Check out Breeze intern Janna Brancolini's story on the effects of rising enrollment numbers at local community colleges.
With the staggering economy and high unemployment rate, more adults are returning to school to gain skills. But Harbor College and El Camino College can't afford the increased number of students, Janna reports. The two schools, like all community colleges in California, essentially subsidize low tuition with state funds, which haven't been increased enough to cover the rising enrollment.
At Los Angeles Harbor College in Wilmington, enrollment is up 10 percent, President Linda Spink said. That kind of spike is difficult to swallow.
"We can't afford to be up 10 percent," she said.The state budget allows funding for only 2 percent growth, but most colleges probably won't even receive that, Spink explained.
*The Cal State University system is struggling as well, according to a release just issued by the office of Chancellor Charles Reed. The state budget gives the CSU system essentially the same level of funding as last year, but Cal State campuses are also seeing increased enrollment that isn't funded. The CSU budget leaves a $215 million shortfall, even though student fees went up 10 percent this year, the release says.

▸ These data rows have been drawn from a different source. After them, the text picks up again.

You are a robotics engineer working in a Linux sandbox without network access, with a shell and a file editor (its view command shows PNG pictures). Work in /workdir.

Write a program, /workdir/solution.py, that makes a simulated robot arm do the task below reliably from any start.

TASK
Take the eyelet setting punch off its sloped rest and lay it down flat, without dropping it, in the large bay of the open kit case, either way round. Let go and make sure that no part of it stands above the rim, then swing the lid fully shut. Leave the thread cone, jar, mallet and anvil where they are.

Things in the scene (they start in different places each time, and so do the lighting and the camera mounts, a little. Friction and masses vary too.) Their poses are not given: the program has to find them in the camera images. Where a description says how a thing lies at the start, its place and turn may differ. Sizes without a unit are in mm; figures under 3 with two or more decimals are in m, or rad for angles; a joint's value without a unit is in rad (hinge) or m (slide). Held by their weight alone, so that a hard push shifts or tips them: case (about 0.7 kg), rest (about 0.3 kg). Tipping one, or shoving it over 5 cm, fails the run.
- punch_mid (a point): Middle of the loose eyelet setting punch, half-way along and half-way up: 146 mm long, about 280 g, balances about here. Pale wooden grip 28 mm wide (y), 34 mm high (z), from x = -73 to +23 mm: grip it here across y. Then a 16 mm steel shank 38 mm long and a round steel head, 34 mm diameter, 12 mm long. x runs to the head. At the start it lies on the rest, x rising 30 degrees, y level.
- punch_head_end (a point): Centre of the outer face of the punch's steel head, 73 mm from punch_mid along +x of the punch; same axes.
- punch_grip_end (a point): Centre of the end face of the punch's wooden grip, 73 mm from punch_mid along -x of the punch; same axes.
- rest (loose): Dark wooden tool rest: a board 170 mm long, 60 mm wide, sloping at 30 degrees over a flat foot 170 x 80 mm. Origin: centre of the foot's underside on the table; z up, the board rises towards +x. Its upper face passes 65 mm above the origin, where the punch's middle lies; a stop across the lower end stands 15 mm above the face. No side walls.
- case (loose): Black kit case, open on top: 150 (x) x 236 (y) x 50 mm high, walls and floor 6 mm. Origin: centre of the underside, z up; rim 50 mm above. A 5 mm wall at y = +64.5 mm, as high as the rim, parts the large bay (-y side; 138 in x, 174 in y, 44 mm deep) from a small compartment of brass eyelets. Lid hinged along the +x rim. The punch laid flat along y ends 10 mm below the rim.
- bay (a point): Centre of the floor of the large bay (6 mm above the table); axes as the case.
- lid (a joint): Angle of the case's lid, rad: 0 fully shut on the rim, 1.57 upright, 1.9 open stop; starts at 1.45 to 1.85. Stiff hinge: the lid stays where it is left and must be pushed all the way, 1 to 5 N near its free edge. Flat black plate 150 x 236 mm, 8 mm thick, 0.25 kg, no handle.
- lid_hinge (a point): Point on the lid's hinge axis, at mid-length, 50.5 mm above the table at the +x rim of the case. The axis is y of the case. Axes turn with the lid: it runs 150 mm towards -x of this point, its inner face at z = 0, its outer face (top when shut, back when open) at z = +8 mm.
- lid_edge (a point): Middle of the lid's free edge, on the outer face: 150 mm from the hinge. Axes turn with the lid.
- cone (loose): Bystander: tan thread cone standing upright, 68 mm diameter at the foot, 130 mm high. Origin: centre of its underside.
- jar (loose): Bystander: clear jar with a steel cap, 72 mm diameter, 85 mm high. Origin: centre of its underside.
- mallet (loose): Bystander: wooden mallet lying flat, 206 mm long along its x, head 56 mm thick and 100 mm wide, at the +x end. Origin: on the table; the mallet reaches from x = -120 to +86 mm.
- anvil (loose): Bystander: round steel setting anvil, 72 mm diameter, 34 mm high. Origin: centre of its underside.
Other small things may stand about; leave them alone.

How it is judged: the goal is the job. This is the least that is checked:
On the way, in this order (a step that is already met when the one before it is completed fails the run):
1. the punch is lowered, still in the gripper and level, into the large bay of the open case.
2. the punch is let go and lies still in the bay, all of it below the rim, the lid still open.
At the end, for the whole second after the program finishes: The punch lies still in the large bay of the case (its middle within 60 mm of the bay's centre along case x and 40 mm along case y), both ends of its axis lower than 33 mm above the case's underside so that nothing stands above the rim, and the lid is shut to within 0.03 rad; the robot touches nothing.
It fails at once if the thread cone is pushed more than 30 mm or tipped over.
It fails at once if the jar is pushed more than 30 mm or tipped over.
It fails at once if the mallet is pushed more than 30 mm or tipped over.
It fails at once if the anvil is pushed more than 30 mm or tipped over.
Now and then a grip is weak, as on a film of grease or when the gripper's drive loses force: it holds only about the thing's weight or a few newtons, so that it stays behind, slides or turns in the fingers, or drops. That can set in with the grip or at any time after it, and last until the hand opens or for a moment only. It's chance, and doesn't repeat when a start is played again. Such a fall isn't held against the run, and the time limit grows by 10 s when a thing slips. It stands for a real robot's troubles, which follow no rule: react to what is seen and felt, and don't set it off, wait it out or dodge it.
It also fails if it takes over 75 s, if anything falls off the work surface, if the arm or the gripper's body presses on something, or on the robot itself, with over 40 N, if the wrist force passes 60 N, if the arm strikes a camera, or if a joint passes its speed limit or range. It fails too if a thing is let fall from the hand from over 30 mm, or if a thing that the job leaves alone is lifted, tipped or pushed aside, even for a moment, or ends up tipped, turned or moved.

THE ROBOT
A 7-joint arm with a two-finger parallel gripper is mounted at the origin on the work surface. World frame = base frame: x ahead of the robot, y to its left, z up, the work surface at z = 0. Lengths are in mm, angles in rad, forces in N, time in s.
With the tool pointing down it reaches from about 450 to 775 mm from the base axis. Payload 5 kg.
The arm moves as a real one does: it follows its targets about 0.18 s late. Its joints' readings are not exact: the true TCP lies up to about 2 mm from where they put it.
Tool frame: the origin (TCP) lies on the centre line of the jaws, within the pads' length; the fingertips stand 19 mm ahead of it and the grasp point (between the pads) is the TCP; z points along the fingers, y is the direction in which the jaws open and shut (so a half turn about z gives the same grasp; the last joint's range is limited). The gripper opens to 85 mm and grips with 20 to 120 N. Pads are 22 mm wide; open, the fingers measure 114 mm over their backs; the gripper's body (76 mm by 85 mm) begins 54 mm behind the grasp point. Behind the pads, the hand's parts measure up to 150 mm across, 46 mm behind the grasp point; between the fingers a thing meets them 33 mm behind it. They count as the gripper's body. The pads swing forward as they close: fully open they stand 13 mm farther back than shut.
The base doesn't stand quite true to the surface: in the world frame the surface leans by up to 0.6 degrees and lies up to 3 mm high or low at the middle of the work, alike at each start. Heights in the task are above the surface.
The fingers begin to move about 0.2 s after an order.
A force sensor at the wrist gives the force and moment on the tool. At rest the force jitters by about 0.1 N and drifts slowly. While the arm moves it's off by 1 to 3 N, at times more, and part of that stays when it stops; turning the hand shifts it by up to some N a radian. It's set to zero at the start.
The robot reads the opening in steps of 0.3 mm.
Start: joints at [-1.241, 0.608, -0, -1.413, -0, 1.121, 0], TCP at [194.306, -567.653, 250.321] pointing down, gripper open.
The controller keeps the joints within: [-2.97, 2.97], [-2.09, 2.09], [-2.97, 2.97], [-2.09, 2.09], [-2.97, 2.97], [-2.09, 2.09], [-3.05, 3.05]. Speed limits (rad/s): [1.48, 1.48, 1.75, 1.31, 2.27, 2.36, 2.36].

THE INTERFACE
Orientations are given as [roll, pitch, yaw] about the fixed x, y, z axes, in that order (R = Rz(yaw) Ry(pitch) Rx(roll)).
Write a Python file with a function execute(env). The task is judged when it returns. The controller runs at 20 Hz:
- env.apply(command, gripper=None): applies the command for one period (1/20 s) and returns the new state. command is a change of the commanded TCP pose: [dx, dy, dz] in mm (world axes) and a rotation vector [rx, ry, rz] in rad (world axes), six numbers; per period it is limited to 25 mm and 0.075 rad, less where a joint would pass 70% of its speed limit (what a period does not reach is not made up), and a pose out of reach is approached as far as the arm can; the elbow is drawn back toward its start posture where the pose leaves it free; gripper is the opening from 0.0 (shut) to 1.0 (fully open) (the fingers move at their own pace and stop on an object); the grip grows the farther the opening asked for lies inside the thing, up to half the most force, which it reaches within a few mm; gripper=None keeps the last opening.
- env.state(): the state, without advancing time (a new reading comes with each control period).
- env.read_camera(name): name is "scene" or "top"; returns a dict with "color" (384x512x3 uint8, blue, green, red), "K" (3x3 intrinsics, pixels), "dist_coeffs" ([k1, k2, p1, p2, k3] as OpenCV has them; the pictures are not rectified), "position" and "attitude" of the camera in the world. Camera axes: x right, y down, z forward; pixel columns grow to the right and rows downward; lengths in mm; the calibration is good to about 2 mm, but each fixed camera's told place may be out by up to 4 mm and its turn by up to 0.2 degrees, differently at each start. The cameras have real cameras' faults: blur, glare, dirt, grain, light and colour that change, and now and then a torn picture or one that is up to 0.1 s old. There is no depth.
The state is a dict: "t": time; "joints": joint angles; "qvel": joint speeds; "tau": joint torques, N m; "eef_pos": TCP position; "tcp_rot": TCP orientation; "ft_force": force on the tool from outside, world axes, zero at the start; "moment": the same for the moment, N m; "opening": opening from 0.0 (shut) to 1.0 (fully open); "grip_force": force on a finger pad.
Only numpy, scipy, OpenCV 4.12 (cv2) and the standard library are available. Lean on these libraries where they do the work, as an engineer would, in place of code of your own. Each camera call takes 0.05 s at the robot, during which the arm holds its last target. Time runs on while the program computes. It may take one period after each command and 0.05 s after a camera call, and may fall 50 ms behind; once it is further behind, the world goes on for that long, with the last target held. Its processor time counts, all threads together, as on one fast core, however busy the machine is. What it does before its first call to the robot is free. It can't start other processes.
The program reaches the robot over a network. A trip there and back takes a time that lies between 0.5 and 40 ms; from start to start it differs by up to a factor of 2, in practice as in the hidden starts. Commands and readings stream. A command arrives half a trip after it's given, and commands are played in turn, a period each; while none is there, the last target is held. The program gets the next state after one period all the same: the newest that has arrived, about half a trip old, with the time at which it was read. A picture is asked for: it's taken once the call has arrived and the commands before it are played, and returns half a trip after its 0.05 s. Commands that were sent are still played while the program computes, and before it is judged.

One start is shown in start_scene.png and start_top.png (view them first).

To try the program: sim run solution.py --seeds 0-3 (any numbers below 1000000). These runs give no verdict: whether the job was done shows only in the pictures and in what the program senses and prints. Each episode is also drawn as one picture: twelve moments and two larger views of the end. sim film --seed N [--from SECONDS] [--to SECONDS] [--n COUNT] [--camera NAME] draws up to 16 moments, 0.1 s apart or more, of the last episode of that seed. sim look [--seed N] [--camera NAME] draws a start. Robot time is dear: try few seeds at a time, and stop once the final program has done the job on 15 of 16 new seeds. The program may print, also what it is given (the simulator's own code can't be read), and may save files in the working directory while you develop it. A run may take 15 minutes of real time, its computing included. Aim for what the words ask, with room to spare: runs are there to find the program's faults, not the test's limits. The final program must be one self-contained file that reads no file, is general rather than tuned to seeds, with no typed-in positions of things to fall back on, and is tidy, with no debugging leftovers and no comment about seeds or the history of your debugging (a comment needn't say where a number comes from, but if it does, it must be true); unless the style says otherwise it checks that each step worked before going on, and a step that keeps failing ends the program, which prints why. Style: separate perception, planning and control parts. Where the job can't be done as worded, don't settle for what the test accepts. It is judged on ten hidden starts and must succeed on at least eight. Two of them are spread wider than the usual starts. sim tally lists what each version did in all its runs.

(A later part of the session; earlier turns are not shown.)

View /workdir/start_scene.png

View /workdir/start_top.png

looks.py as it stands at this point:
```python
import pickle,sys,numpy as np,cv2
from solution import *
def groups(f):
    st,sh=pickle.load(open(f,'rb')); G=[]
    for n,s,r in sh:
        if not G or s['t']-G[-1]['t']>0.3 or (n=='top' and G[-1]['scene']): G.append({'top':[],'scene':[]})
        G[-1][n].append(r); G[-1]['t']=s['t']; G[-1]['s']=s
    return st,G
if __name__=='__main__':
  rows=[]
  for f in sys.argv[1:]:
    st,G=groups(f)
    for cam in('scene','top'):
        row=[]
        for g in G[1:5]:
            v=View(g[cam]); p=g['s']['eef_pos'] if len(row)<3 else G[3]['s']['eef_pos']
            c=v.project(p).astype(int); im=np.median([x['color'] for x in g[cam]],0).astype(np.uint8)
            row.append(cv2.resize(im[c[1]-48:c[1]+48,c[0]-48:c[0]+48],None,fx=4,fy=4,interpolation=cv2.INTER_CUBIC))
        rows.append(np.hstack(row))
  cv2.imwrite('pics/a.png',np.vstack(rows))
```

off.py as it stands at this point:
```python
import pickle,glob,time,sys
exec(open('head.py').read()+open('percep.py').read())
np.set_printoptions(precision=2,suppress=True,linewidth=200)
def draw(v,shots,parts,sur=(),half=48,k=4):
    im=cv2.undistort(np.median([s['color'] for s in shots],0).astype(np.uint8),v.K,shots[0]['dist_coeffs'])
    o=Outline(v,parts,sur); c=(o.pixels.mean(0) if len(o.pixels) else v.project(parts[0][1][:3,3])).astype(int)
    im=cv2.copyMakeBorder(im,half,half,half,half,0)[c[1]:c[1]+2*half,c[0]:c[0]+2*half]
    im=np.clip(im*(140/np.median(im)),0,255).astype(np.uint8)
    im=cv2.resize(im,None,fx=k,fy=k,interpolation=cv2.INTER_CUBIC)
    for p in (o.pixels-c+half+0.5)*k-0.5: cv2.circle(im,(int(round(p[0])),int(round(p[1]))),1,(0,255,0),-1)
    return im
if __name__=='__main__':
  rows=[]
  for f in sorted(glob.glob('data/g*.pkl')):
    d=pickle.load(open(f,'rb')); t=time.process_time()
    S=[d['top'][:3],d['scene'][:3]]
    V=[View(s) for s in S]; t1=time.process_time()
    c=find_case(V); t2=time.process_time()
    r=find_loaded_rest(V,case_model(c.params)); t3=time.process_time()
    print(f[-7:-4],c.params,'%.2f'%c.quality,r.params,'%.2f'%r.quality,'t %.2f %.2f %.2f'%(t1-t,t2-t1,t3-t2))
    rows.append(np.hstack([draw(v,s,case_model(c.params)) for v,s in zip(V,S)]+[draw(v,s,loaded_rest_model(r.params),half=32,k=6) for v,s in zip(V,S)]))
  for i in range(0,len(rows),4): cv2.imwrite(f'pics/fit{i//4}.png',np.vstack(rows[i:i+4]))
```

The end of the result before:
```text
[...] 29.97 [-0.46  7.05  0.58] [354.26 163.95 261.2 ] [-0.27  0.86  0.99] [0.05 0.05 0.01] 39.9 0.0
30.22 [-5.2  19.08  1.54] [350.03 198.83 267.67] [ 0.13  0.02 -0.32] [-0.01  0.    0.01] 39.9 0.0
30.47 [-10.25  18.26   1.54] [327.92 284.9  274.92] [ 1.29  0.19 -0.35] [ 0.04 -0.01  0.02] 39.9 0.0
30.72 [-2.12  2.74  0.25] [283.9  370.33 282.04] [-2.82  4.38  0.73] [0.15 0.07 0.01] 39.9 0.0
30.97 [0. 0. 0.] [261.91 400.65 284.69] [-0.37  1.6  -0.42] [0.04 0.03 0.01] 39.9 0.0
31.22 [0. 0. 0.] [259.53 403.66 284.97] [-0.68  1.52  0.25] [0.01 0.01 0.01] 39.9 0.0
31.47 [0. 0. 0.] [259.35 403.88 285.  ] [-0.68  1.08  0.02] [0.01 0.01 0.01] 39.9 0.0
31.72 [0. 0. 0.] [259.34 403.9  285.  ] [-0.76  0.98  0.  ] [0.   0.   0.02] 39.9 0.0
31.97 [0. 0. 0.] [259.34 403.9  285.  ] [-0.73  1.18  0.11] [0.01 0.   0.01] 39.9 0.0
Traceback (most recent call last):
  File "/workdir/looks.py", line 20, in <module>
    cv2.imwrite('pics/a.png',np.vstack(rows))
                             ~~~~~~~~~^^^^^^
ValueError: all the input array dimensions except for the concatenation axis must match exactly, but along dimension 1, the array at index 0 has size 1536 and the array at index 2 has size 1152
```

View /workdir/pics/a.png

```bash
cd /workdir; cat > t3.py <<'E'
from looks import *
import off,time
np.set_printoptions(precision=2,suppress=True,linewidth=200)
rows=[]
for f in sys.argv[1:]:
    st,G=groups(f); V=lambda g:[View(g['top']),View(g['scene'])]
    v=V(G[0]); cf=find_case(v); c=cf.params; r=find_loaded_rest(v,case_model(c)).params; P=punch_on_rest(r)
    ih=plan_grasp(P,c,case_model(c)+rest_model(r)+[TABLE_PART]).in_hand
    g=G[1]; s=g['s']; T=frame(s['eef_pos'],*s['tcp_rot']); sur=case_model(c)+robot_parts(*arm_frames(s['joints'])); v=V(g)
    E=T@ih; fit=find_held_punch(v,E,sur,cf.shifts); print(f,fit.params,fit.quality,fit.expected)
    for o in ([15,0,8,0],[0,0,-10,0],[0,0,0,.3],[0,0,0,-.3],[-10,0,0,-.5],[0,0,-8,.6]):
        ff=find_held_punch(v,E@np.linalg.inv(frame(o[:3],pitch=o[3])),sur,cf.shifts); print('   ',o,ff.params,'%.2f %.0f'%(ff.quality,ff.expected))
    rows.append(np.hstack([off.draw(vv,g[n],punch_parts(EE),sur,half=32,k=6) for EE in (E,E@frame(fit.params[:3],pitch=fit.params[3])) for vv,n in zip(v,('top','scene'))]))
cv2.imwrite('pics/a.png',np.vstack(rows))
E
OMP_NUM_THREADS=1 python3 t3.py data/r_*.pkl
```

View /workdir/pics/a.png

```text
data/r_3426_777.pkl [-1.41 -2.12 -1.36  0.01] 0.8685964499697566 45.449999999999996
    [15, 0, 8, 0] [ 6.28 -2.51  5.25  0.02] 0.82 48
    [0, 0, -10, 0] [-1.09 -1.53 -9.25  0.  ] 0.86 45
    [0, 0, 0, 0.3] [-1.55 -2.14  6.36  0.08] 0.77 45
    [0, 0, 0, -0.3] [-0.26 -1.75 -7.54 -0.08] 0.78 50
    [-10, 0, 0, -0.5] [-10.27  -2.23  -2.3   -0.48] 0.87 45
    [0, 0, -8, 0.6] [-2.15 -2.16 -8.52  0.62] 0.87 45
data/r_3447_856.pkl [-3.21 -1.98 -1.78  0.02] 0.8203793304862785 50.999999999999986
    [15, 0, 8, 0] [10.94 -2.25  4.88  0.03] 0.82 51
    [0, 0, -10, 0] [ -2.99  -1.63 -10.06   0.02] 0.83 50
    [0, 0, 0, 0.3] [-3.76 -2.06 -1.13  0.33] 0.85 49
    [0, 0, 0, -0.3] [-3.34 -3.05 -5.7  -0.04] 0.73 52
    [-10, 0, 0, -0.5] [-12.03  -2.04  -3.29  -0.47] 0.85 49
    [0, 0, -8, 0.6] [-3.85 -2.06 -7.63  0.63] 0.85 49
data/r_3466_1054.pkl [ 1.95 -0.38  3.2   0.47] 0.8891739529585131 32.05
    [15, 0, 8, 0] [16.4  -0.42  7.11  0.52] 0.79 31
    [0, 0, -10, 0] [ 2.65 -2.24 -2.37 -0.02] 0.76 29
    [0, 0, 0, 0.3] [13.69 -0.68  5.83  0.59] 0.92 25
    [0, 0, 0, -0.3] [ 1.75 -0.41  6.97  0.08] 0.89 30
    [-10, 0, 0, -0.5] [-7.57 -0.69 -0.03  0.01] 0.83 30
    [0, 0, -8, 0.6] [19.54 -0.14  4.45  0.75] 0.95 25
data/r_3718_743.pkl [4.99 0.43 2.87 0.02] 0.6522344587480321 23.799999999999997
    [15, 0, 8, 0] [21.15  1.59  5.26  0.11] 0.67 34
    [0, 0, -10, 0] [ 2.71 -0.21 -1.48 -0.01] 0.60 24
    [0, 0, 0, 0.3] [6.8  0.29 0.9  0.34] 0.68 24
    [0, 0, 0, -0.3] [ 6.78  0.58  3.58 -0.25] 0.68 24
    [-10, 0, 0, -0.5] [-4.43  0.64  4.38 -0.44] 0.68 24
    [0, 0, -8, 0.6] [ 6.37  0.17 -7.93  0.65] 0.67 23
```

The budget provides no funding for enrollment growth intensifying a trend that began in 2005-06, in which student enrollment grows faster than state funding. In response, CSU campuses have increased class sizes when possible, and opened more course sections with temporary faculty appointments. To protect educational quality in the face of these funding challenges, CSU campuses will slow down enrollment growth by closing the freshmen application period for Fall 2009 earlier in the cycle.